What’s Been Stopping the Left?

If progressive political parties had pursued a bolder agenda in the face of widening inequality and deepening economic anxiety, perhaps the rise of right-wing, nativist political movements might have been averted. So why didn’t they?

Why were democratic political systems not responsive early enough to the grievances that autocratic populists have successfully exploited – inequality and economic anxiety, decline of perceived social status, the chasm between elites and ordinary citizens? Had political parties, particularly of the center left, pursued a bolder agenda, perhaps the rise of right-wing, nativist political movements might have been averted.

.. Part of the reason for this, at least in the US, is that the Democratic Party’s embrace of identity politics (highlighting inclusiveness along lines of gender, race, and sexual orientation) and other socially liberal causes came at the expense of the bread-and-butter issues of incomes and jobs. As Robert Kuttner writes in a new book, the only thing missing from Hillary Clinton’s platform during the 2016 presidential election was social class.

.. One explanation is that the Democrats (and center-left parties in Western Europe) became too cozy with big finance and large corporations. Kuttner describes how Democratic Party leaders made an explicit decision to reach out to the financial sector following President Ronald Reagan’s electoral victories in the 1980s. Big banks became particularly influential not just through their financial clout, but also through their control of key policymaking positions in Democratic administrations. The economic policies of the 1990s might have taken a different path if Bill Clinton had listened more to his labor secretary, Robert Reich, an academic and progressive policy advocate, and less to his Treasury secretary, Robert Rubin, a former Goldman Sachs executive.

.. Until the late 1960s, the poor generally voted for parties of the left, while the wealthy voted for the right. Since then, left-wing parties have been increasingly captured by the well-educated elite, whom Piketty calls the “Brahmin Left,” to distinguish them from the “Merchant” class whose members still vote for right-wing parties. Piketty argues that this bifurcation of the elite has insulated the political system from redistributive demands.

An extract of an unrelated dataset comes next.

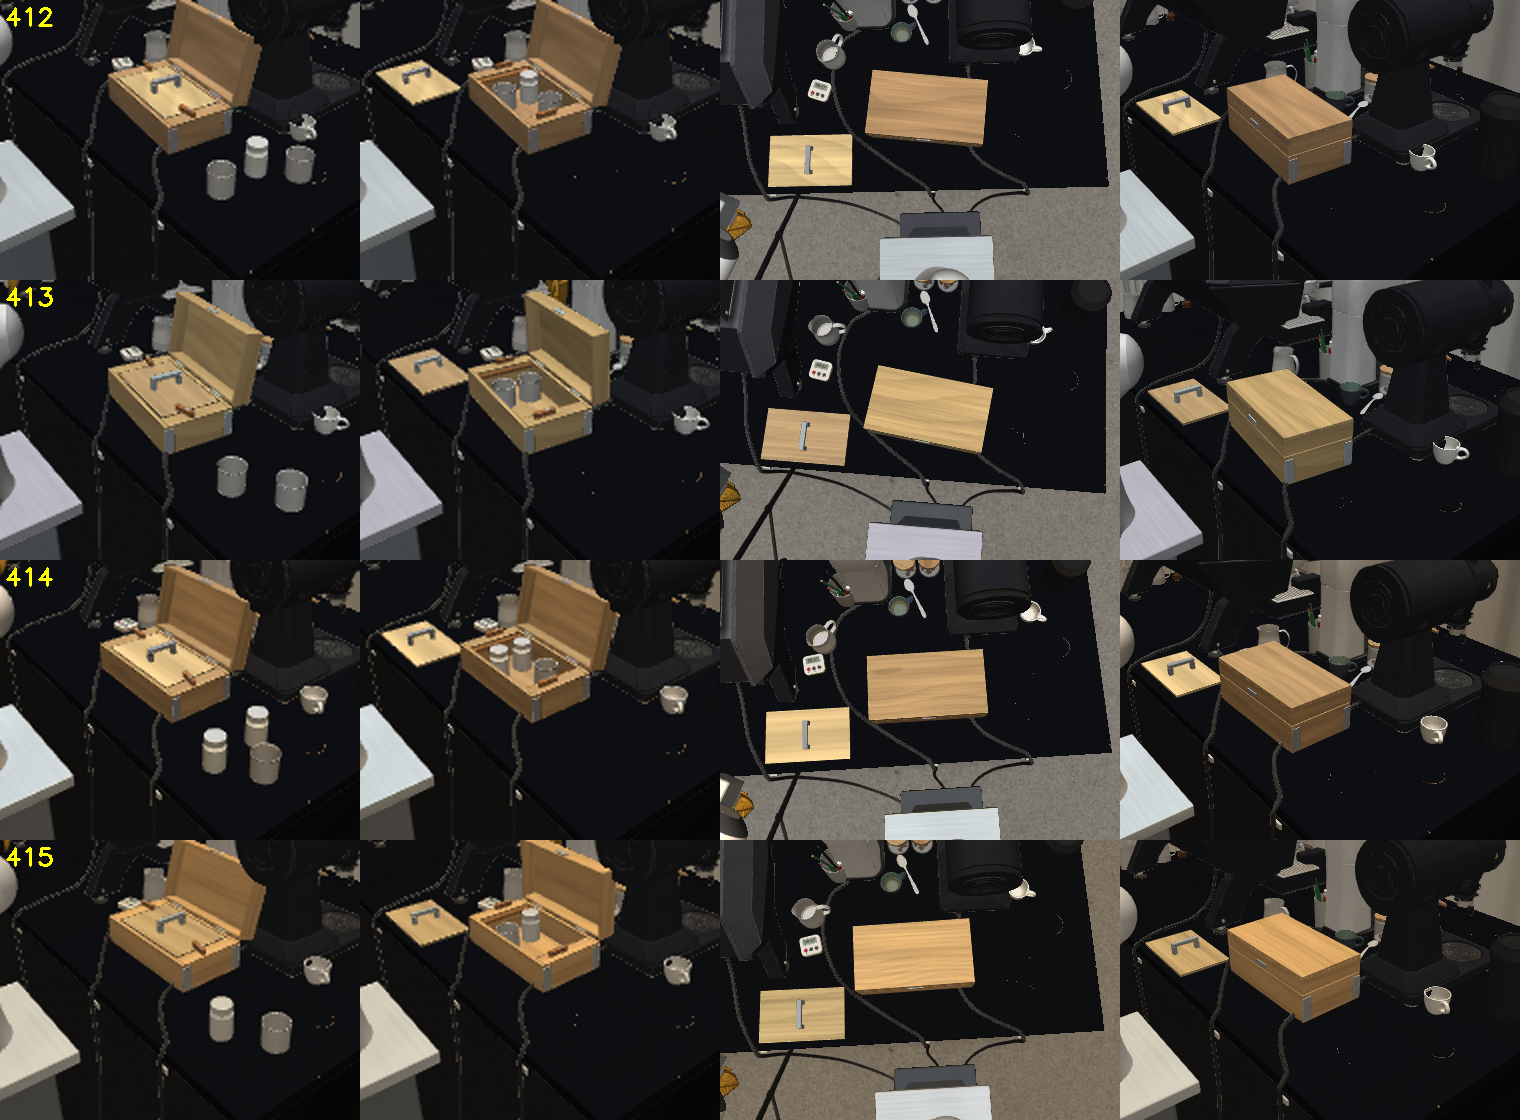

The Brahmin Left is not friendly to redistribution, because it believes in meritocracy – a world in which effort gets rewarded and low incomes are more likely to be the result of insufficient effort than poor luck.

.. Ideas about how the world works have played a role among the non-elite as well, by dampening the demand for redistribution. Contrary to the implications of the Meltzer-Richard framework, ordinary American voters do not seem to be very interested in raising top marginal tax rates or in greater social transfers.

What explains this apparent paradox is these voters’ very low levels of trust in government’s ability to address inequality. One team of economists has found that respondents “primed” by references to lobbyists or the Wall Street bailout display significantly lower levels of support for anti-poverty policies.

.. Trust in government has generally been declining in the US since the 1960s

.. But a progressive left that is able to stand up to nativist politics will have to deliver a good story, in addition to good policies.